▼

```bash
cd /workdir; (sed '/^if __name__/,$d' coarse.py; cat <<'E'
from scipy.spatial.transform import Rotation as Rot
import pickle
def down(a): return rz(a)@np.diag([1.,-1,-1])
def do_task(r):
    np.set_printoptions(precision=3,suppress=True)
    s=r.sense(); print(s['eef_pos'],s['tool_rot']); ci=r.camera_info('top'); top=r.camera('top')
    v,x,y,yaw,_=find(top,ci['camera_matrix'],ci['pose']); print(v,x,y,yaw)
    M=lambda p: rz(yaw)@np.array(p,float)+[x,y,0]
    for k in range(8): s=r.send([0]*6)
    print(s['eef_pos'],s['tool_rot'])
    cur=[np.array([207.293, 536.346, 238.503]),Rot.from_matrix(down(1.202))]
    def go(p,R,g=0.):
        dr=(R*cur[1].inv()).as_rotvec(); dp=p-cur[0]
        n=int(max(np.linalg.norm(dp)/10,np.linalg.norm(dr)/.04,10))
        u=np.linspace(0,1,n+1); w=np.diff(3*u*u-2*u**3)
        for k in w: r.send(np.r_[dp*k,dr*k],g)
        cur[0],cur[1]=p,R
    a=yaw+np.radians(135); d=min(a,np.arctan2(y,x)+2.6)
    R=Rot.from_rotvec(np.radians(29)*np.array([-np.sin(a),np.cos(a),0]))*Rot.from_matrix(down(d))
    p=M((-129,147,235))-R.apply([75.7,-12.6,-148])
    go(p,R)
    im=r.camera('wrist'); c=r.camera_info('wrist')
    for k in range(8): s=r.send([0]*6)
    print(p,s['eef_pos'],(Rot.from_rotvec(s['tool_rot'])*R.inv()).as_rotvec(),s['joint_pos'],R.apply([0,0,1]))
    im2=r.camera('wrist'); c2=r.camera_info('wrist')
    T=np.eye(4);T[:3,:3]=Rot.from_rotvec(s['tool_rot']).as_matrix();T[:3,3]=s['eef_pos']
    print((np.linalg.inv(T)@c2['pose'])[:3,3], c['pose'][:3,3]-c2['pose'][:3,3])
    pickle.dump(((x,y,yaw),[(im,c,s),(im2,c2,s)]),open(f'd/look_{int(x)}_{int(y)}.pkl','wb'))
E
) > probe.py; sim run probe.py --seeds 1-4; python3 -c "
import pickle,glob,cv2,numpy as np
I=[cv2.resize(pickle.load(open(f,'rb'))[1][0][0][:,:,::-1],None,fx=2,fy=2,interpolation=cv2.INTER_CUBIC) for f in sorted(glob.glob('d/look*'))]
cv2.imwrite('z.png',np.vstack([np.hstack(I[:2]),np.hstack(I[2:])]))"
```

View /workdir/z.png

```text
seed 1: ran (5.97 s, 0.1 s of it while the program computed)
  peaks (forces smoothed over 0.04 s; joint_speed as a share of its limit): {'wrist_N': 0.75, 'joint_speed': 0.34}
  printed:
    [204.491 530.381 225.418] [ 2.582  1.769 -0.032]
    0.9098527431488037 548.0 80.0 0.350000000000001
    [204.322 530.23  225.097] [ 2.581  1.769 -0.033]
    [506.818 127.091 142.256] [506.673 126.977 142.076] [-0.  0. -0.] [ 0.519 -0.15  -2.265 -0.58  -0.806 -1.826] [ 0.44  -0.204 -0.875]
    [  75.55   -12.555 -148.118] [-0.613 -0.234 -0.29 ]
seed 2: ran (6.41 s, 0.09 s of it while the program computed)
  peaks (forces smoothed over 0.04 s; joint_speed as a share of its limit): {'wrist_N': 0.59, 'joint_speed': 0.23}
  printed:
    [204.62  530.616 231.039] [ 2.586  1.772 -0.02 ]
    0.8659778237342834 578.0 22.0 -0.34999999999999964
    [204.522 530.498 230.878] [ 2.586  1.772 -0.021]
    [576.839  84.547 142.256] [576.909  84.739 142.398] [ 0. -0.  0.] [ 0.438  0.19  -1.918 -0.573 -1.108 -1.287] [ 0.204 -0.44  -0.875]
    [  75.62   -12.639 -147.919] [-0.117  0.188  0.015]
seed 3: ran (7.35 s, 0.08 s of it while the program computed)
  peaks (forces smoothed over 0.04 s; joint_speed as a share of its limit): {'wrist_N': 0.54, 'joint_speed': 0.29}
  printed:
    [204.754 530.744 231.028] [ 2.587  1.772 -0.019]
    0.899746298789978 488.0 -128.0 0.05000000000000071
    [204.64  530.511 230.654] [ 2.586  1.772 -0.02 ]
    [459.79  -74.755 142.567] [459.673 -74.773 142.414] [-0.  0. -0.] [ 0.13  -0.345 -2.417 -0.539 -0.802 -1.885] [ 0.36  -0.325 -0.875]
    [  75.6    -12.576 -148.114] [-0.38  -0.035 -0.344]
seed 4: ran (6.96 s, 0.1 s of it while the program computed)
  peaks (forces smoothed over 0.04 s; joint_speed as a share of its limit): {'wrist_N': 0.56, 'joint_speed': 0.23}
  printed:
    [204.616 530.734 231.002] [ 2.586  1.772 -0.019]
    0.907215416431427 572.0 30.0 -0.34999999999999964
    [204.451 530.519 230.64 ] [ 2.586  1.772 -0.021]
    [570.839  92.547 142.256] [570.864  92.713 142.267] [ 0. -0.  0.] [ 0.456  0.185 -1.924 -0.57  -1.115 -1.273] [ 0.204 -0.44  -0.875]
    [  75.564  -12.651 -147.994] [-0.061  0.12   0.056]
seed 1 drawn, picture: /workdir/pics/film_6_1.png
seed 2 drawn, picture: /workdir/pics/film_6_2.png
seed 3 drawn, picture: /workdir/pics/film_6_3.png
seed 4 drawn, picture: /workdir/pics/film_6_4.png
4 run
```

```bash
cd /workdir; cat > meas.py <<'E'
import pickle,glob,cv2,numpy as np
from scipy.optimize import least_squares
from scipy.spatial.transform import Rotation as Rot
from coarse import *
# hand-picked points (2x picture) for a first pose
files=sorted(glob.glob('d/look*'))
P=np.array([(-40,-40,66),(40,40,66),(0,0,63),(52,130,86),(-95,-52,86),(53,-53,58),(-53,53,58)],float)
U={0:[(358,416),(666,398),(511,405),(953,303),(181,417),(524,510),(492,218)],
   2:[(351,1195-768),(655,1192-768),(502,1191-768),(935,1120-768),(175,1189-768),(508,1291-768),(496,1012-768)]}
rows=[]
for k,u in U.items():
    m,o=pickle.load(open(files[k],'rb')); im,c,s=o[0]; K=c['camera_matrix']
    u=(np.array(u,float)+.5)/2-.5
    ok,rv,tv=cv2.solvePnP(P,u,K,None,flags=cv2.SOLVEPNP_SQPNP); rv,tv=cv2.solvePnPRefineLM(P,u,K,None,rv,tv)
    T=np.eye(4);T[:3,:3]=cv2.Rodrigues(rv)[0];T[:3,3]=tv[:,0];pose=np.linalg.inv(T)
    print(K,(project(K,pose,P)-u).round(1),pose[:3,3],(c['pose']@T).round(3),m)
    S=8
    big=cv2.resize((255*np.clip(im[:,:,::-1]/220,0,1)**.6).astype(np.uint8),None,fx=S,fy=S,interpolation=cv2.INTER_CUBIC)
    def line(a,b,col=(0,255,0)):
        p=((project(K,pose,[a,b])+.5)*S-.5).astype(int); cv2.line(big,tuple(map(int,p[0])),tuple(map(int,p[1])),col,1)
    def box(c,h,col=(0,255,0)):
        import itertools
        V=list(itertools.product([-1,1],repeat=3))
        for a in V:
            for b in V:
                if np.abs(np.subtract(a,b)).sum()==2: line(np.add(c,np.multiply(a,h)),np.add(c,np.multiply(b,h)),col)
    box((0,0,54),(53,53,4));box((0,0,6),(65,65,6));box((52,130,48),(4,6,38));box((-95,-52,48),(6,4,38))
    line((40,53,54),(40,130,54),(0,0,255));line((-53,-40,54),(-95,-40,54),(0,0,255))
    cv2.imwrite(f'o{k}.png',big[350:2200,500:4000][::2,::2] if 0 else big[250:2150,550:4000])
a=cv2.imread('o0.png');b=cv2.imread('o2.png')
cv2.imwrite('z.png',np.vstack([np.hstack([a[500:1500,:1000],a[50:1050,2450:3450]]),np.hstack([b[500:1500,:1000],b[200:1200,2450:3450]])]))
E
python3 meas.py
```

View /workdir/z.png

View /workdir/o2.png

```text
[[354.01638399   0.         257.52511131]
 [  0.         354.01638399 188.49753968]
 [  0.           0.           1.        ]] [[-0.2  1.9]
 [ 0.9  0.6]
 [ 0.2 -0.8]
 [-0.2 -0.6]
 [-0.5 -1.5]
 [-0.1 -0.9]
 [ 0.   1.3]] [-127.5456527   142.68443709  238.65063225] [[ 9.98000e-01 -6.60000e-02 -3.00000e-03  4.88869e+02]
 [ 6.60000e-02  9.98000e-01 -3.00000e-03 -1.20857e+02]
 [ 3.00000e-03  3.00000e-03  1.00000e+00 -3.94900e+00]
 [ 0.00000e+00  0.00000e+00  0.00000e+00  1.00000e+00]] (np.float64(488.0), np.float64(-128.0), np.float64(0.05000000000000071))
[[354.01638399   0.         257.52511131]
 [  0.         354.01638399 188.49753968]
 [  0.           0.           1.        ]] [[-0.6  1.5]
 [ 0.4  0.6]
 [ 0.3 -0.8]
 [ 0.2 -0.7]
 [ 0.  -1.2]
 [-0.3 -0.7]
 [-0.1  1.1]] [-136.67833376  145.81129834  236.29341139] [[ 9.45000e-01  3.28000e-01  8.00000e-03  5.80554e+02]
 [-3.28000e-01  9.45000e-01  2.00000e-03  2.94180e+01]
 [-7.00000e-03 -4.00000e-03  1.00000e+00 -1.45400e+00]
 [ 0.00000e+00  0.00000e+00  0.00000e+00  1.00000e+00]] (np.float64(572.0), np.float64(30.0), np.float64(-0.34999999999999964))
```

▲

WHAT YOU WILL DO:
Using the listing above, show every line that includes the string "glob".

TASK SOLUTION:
import pickle,glob,cv2,numpy as np
I=[cv2.resize(pickle.load(open(f,'rb'))[1][0][0][:,:,::-1],None,fx=2,fy=2,interpolation=cv2.INTER_CUBIC) for f in sorted(glob.glob('d/look*'))]
import pickle,glob,cv2,numpy as np
files=sorted(glob.glob('d/look*'))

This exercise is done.